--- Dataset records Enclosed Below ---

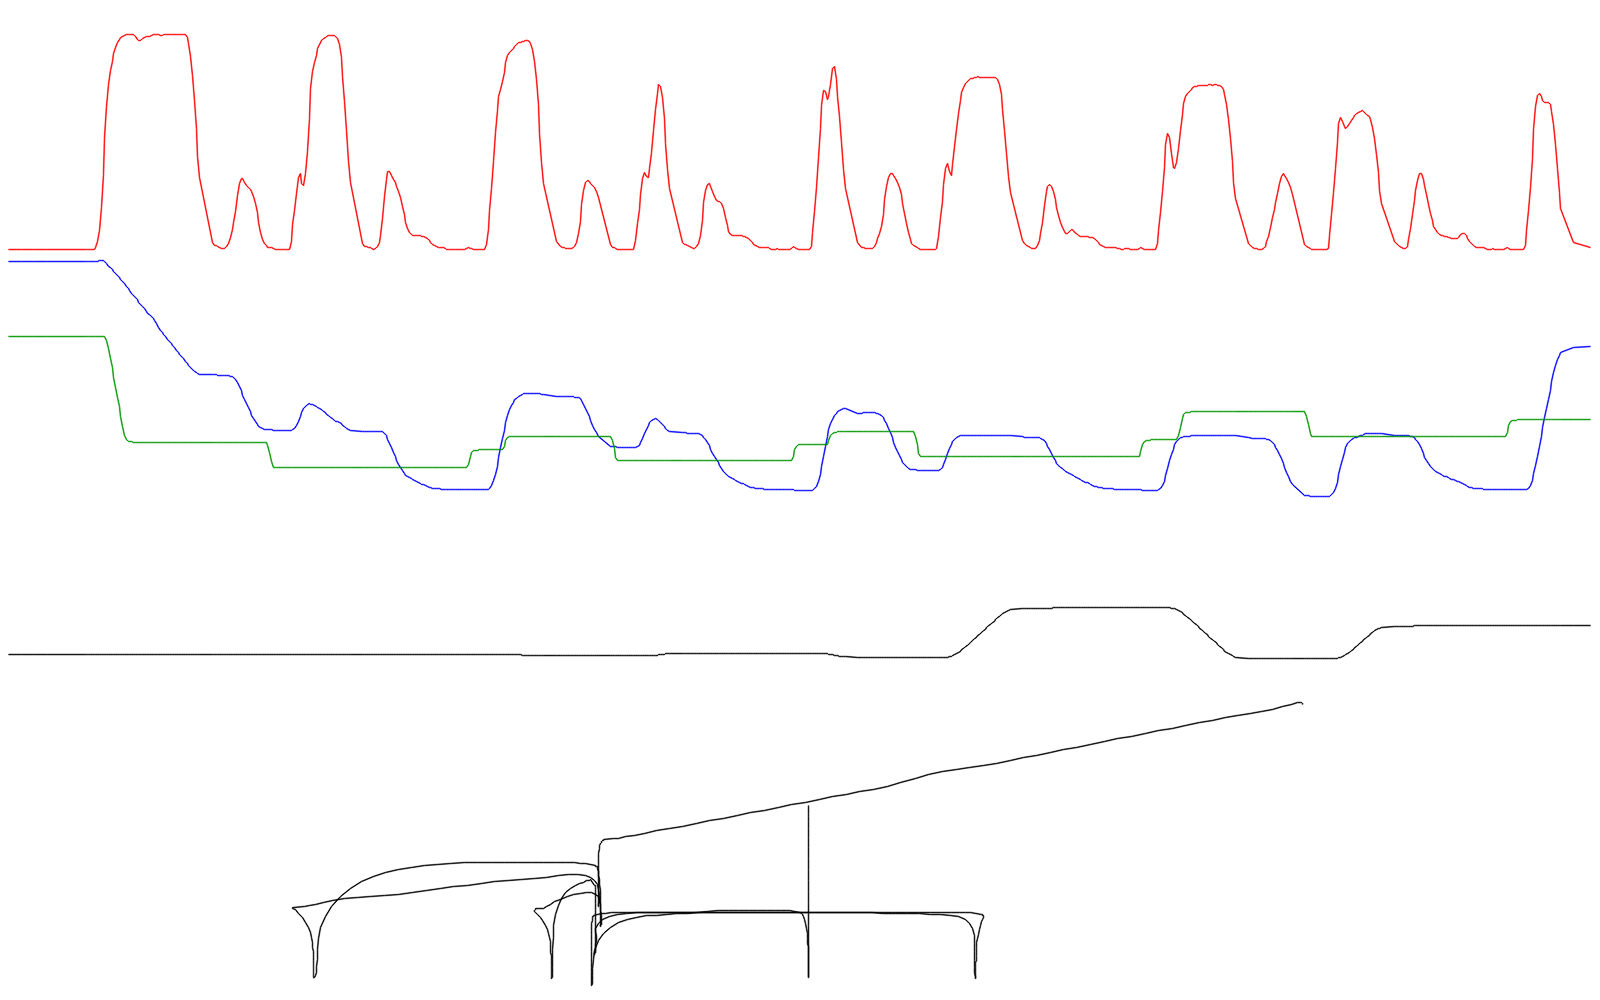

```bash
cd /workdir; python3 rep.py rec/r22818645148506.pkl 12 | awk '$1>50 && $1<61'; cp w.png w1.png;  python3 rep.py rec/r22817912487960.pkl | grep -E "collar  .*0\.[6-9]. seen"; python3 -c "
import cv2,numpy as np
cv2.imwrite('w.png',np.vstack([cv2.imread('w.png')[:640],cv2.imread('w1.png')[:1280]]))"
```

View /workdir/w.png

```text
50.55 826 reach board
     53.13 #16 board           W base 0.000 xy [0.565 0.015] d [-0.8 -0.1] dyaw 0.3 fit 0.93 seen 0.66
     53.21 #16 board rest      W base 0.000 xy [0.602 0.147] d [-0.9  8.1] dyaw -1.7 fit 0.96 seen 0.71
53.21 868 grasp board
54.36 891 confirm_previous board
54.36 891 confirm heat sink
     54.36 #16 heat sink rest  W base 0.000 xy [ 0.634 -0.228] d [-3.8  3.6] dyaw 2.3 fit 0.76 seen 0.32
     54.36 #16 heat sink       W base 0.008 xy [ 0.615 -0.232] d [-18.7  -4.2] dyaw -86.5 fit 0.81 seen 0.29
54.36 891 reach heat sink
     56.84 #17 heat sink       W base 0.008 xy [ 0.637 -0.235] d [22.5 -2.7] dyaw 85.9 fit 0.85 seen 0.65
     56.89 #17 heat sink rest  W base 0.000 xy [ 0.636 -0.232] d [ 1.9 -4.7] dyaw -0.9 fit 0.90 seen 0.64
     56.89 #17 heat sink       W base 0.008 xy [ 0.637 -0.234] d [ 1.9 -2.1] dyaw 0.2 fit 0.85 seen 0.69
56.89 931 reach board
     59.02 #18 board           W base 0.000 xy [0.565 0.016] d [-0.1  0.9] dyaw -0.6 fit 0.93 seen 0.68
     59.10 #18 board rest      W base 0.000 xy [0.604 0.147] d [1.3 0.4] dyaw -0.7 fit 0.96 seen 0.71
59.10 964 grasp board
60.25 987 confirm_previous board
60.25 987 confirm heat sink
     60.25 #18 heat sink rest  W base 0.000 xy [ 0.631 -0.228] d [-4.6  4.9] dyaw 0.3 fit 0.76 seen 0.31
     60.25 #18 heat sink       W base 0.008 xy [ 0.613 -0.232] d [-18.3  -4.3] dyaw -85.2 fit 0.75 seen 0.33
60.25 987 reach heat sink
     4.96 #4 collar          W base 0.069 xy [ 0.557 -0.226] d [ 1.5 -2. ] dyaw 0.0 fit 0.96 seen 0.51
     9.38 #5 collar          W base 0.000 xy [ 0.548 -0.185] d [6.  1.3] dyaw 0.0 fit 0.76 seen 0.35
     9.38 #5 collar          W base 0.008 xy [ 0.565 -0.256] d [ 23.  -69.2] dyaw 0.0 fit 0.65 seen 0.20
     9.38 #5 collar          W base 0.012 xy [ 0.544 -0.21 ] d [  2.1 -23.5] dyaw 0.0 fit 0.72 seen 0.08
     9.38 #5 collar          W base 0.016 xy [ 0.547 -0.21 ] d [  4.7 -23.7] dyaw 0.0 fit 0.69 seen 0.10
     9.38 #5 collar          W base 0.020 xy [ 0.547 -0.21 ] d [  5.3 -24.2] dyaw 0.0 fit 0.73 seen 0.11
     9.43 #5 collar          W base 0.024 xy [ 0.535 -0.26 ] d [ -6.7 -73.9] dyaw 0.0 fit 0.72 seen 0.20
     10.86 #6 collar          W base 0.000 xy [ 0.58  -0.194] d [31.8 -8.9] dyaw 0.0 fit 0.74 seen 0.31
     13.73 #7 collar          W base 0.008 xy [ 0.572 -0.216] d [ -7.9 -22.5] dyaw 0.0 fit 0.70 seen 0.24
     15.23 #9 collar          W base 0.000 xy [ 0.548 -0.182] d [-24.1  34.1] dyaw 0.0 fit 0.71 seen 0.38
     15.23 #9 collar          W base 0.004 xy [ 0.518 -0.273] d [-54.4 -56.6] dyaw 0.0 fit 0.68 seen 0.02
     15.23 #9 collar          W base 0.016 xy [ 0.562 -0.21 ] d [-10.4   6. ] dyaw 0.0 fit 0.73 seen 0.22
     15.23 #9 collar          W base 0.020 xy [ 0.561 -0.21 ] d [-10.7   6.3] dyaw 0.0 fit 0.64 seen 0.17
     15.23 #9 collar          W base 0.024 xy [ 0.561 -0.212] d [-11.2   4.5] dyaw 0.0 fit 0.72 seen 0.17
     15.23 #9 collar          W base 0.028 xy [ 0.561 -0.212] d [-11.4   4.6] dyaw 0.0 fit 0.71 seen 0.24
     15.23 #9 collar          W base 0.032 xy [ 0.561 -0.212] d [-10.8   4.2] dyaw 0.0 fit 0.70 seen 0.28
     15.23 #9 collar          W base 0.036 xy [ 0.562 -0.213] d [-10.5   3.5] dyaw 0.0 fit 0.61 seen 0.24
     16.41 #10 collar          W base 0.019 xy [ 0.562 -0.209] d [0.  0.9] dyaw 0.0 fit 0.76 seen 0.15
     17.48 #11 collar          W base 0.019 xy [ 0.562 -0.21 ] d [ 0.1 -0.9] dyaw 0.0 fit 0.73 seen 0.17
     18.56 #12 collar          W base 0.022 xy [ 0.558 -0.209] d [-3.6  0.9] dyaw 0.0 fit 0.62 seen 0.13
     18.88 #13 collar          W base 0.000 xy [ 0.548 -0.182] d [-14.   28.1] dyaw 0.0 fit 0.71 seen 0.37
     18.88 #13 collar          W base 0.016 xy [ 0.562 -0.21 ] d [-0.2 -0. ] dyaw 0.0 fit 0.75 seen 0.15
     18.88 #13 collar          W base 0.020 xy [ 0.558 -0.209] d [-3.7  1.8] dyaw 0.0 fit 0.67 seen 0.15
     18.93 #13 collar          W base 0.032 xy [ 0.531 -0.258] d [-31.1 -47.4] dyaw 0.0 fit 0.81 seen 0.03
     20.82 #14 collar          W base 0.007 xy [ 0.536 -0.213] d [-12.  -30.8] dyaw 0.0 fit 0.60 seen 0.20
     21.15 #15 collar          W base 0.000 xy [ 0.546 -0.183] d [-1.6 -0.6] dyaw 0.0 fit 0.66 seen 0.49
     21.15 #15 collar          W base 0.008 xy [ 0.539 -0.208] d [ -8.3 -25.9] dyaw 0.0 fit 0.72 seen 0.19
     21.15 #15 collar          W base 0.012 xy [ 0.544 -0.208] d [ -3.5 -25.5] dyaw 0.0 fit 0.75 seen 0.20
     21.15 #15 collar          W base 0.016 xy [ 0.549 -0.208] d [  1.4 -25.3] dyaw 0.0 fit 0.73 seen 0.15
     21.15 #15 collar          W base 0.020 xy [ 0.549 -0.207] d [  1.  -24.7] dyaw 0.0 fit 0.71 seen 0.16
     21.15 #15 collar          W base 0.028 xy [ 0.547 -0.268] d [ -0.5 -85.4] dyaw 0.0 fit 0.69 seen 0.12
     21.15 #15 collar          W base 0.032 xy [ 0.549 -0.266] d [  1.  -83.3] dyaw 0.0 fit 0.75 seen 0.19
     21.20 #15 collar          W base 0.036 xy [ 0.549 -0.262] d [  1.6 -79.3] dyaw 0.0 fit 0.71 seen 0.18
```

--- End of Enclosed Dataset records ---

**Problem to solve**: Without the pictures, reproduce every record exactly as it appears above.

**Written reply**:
```bash
cd /workdir; python3 rep.py rec/r22818645148506.pkl 12 | awk '$1>50 && $1<61'; cp w.png w1.png;  python3 rep.py rec/r22817912487960.pkl | grep -E "collar  .*0\.[6-9]. seen"; python3 -c "
import cv2,numpy as np
cv2.imwrite('w.png',np.vstack([cv2.imread('w.png')[:640],cv2.imread('w1.png')[:1280]]))"
```

View /workdir/w.png

```text
50.55 826 reach board
     53.13 #16 board           W base 0.000 xy [0.565 0.015] d [-0.8 -0.1] dyaw 0.3 fit 0.93 seen 0.66
     53.21 #16 board rest      W base 0.000 xy [0.602 0.147] d [-0.9  8.1] dyaw -1.7 fit 0.96 seen 0.71
53.21 868 grasp board
54.36 891 confirm_previous board
54.36 891 confirm heat sink
     54.36 #16 heat sink rest  W base 0.000 xy [ 0.634 -0.228] d [-3.8  3.6] dyaw 2.3 fit 0.76 seen 0.32
     54.36 #16 heat sink       W base 0.008 xy [ 0.615 -0.232] d [-18.7  -4.2] dyaw -86.5 fit 0.81 seen 0.29
54.36 891 reach heat sink
     56.84 #17 heat sink       W base 0.008 xy [ 0.637 -0.235] d [22.5 -2.7] dyaw 85.9 fit 0.85 seen 0.65
     56.89 #17 heat sink rest  W base 0.000 xy [ 0.636 -0.232] d [ 1.9 -4.7] dyaw -0.9 fit 0.90 seen 0.64
     56.89 #17 heat sink       W base 0.008 xy [ 0.637 -0.234] d [ 1.9 -2.1] dyaw 0.2 fit 0.85 seen 0.69
56.89 931 reach board
     59.02 #18 board           W base 0.000 xy [0.565 0.016] d [-0.1  0.9] dyaw -0.6 fit 0.93 seen 0.68
     59.10 #18 board rest      W base 0.000 xy [0.604 0.147] d [1.3 0.4] dyaw -0.7 fit 0.96 seen 0.71
59.10 964 grasp board
60.25 987 confirm_previous board
60.25 987 confirm heat sink
     60.25 #18 heat sink rest  W base 0.000 xy [ 0.631 -0.228] d [-4.6  4.9] dyaw 0.3 fit 0.76 seen 0.31
     60.25 #18 heat sink       W base 0.008 xy [ 0.613 -0.232] d [-18.3  -4.3] dyaw -85.2 fit 0.75 seen 0.33
60.25 987 reach heat sink
     4.96 #4 collar          W base 0.069 xy [ 0.557 -0.226] d [ 1.5 -2. ] dyaw 0.0 fit 0.96 seen 0.51
     9.38 #5 collar          W base 0.000 xy [ 0.548 -0.185] d [6.  1.3] dyaw 0.0 fit 0.76 seen 0.35
     9.38 #5 collar          W base 0.008 xy [ 0.565 -0.256] d [ 23.  -69.2] dyaw 0.0 fit 0.65 seen 0.20
     9.38 #5 collar          W base 0.012 xy [ 0.544 -0.21 ] d [  2.1 -23.5] dyaw 0.0 fit 0.72 seen 0.08
     9.38 #5 collar          W base 0.016 xy [ 0.547 -0.21 ] d [  4.7 -23.7] dyaw 0.0 fit 0.69 seen 0.10
     9.38 #5 collar          W base 0.020 xy [ 0.547 -0.21 ] d [  5.3 -24.2] dyaw 0.0 fit 0.73 seen 0.11
     9.43 #5 collar          W base 0.024 xy [ 0.535 -0.26 ] d [ -6.7 -73.9] dyaw 0.0 fit 0.72 seen 0.20
     10.86 #6 collar          W base 0.000 xy [ 0.58  -0.194] d [31.8 -8.9] dyaw 0.0 fit 0.74 seen 0.31
     13.73 #7 collar          W base 0.008 xy [ 0.572 -0.216] d [ -7.9 -22.5] dyaw 0.0 fit 0.70 seen 0.24
     15.23 #9 collar          W base 0.000 xy [ 0.548 -0.182] d [-24.1  34.1] dyaw 0.0 fit 0.71 seen 0.38
     15.23 #9 collar          W base 0.004 xy [ 0.518 -0.273] d [-54.4 -56.6] dyaw 0.0 fit 0.68 seen 0.02
     15.23 #9 collar          W base 0.016 xy [ 0.562 -0.21 ] d [-10.4   6. ] dyaw 0.0 fit 0.73 seen 0.22
     15.23 #9 collar          W base 0.020 xy [ 0.561 -0.21 ] d [-10.7   6.3] dyaw 0.0 fit 0.64 seen 0.17
     15.23 #9 collar          W base 0.024 xy [ 0.561 -0.212] d [-11.2   4.5] dyaw 0.0 fit 0.72 seen 0.17
     15.23 #9 collar          W base 0.028 xy [ 0.561 -0.212] d [-11.4   4.6] dyaw 0.0 fit 0.71 seen 0.24
     15.23 #9 collar          W base 0.032 xy [ 0.561 -0.212] d [-10.8   4.2] dyaw 0.0 fit 0.70 seen 0.28
     15.23 #9 collar          W base 0.036 xy [ 0.562 -0.213] d [-10.5   3.5] dyaw 0.0 fit 0.61 seen 0.24
     16.41 #10 collar          W base 0.019 xy [ 0.562 -0.209] d [0.  0.9] dyaw 0.0 fit 0.76 seen 0.15
     17.48 #11 collar          W base 0.019 xy [ 0.562 -0.21 ] d [ 0.1 -0.9] dyaw 0.0 fit 0.73 seen 0.17
     18.56 #12 collar          W base 0.022 xy [ 0.558 -0.209] d [-3.6  0.9] dyaw 0.0 fit 0.62 seen 0.13
     18.88 #13 collar          W base 0.000 xy [ 0.548 -0.182] d [-14.   28.1] dyaw 0.0 fit 0.71 seen 0.37
     18.88 #13 collar          W base 0.016 xy [ 0.562 -0.21 ] d [-0.2 -0. ] dyaw 0.0 fit 0.75 seen 0.15
     18.88 #13 collar          W base 0.020 xy [ 0.558 -0.209] d [-3.7  1.8] dyaw 0.0 fit 0.67 seen 0.15
     18.93 #13 collar          W base 0.032 xy [ 0.531 -0.258] d [-31.1 -47.4] dyaw 0.0 fit 0.81 seen 0.03
     20.82 #14 collar          W base 0.007 xy [ 0.536 -0.213] d [-12.  -30.8] dyaw 0.0 fit 0.60 seen 0.20
     21.15 #15 collar          W base 0.000 xy [ 0.546 -0.183] d [-1.6 -0.6] dyaw 0.0 fit 0.66 seen 0.49
     21.15 #15 collar          W base 0.008 xy [ 0.539 -0.208] d [ -8.3 -25.9] dyaw 0.0 fit 0.72 seen 0.19
     21.15 #15 collar          W base 0.012 xy [ 0.544 -0.208] d [ -3.5 -25.5] dyaw 0.0 fit 0.75 seen 0.20
     21.15 #15 collar          W base 0.016 xy [ 0.549 -0.208] d [  1.4 -25.3] dyaw 0.0 fit 0.73 seen 0.15
     21.15 #15 collar          W base 0.020 xy [ 0.549 -0.207] d [  1.  -24.7] dyaw 0.0 fit 0.71 seen 0.16
     21.15 #15 collar          W base 0.028 xy [ 0.547 -0.268] d [ -0.5 -85.4] dyaw 0.0 fit 0.69 seen 0.12
     21.15 #15 collar          W base 0.032 xy [ 0.549 -0.266] d [  1.  -83.3] dyaw 0.0 fit 0.75 seen 0.19
     21.20 #15 collar          W base 0.036 xy [ 0.549 -0.262] d [  1.6 -79.3] dyaw 0.0 fit 0.71 seen 0.18
```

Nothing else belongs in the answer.